Василиса не пила, ее, не переставая, мутило.
Катя, такая же зеленолицая, как мать, была живей – выпила кружку.
Степан же Егорыч налег на молоко. Он спешил себя поправить, болеть ему было не время, совсем ни к чему. Тело и голову разламывало, как в большое похмелье, но хозяйство Василисы требовало рук, ухода, и он, пересиливая свою слабость, снес поросенку чугун затирухи, надергал корове сенца из копешки, даже убрал навоз.
С молоком он ел оладьи, что принесла ему одна из баб. За ней и другие понесли ему, кто что – пяток яиц, кусок пирога с картошкой и луком, домашнее сало в крупинках сероватой соли. Степан Егорыч благодарил и принимал. Отказать было нельзя, он понимал этих женщин: он был солдат, который потрудился за всех, за народ, покалечился, и теперь они хотели сказать ему свое спасибо и просто приветить человека, так похожего на своих мужиков, в чужом для него краю. Где-то там, – было в рассуждениях баб, приносивших нехитрые свои подарки, – это зачтется и в ответ кто-то тоже поблагодарит и приветит ихних мужиков в тех чужих для них краях, где они сейчас находились…
11
Так началась жизнь Степана Егорыча на хуторе.

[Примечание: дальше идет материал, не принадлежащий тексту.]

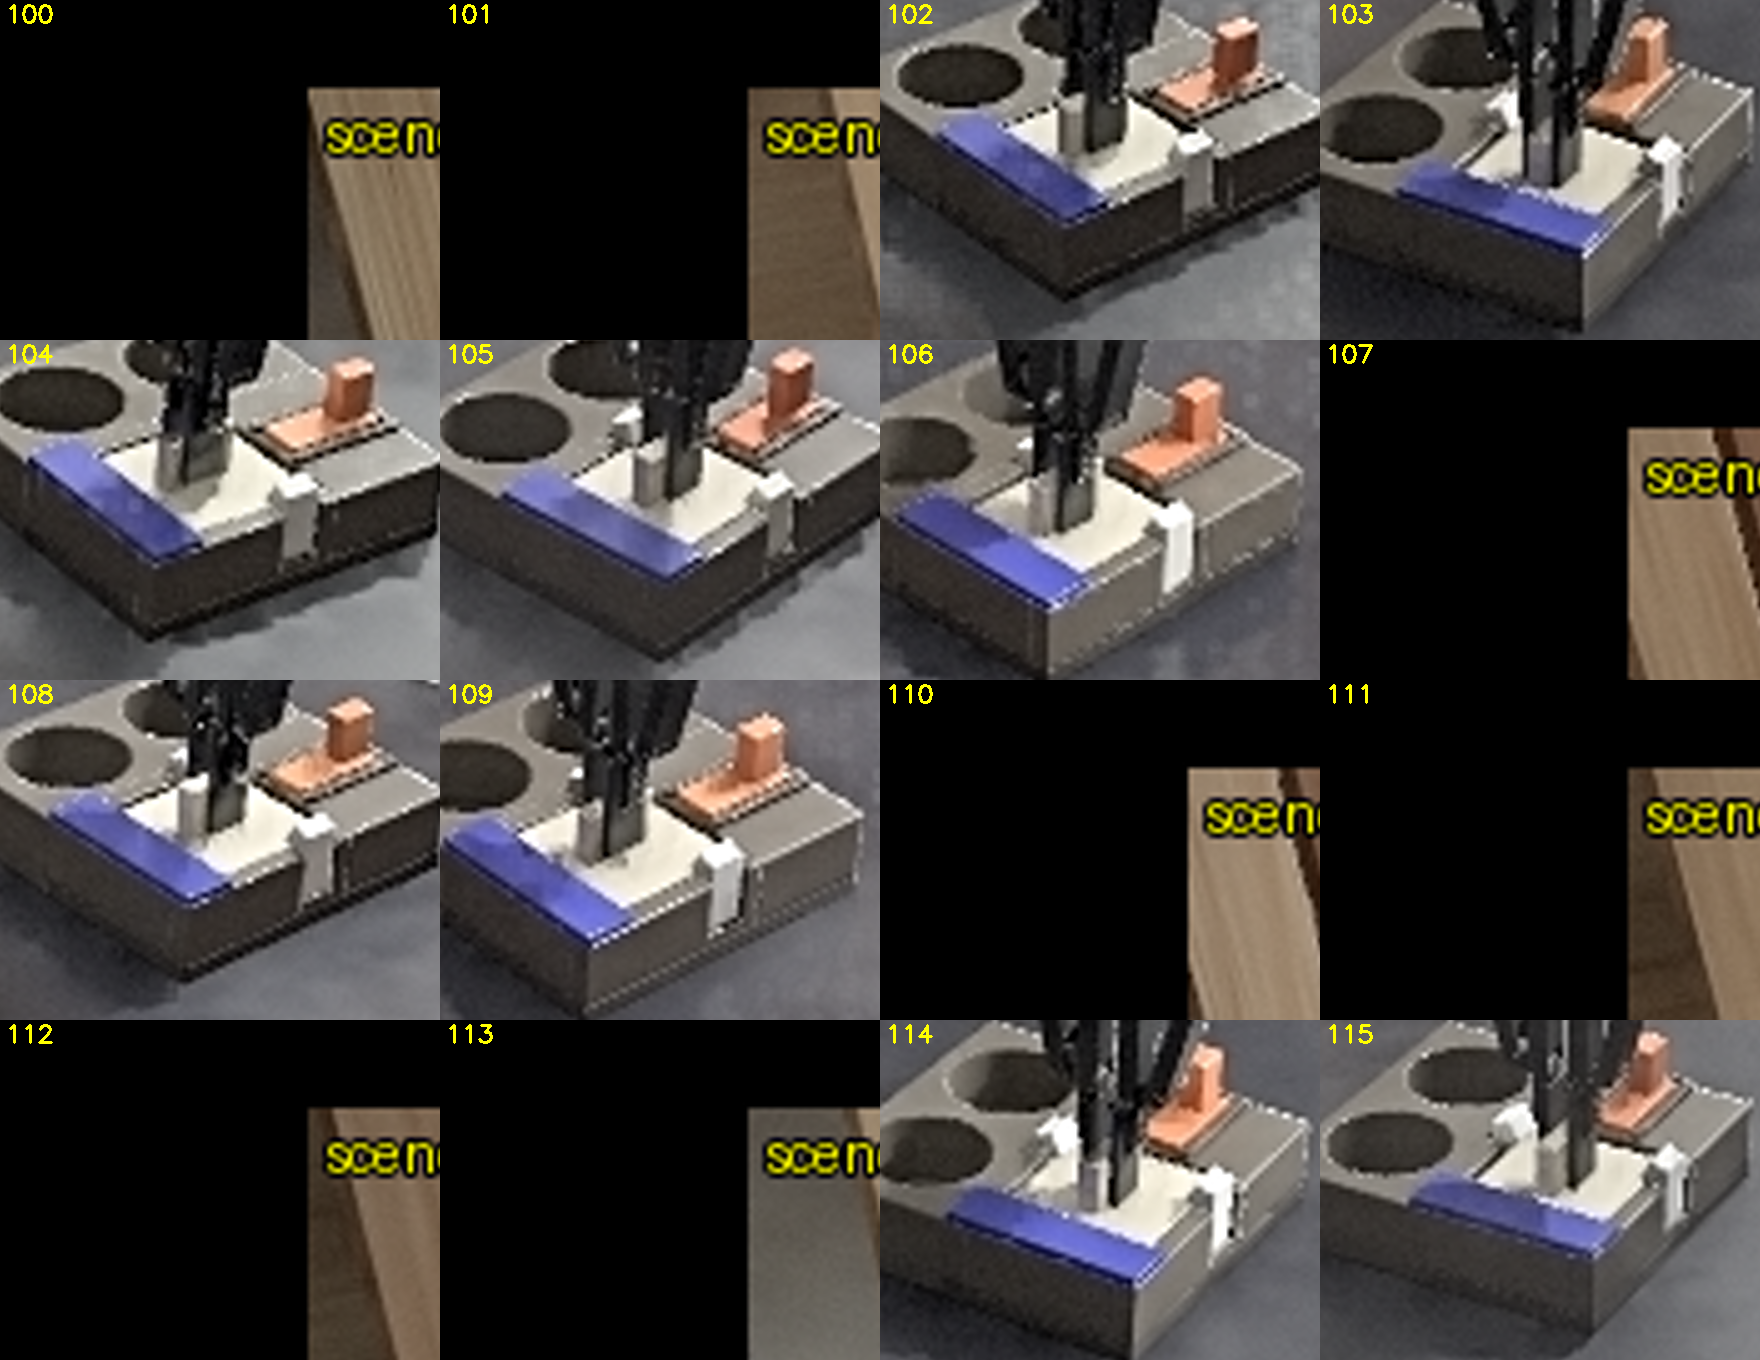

Обозреть его весь можно было прямо с порога Василисиной хаты, а узнать население, включая детишек, в три дня.
В три дня Степан Егорыч уже и зная всех, – если нетвердо по именам, то хоть в лицо. Небогато народу осталось на хуторе: женщины, подростки, малые дети, старики, – по пальцам можно было всех сосчитать.
Колхозное правление квартировало в частной хате, своего помещения не имело – не построились перед войной, не успели. В школу дети ходили в Дунино; если мороз, пурга – не ходили вовсе, иногда по неделе подряд, – такое было ребятам учение. Прежде их возили грузовиком, но грузовика того теперь не было, грузовик возил снаряды по фронтовым дорогам, а, может, давно уже сгорел в придорожной канаве, пробитый немецким железом.
Хатенки на хуторе все были низенькие, как бы нарочно прижавшиеся к земле, чтоб не сдуло в бураны, про которые рассказывали всякие страсти: как плутают вокруг собственного дома, выйдя всего лишь по нужде, как отсиживаются в скирдах, если буран вдруг захватит в поле, бывает, что и по пять суток, не евши ни крохи, как срывает с ферм соломенные крыши и за какой-нибудь час в распыл уносит саман стен.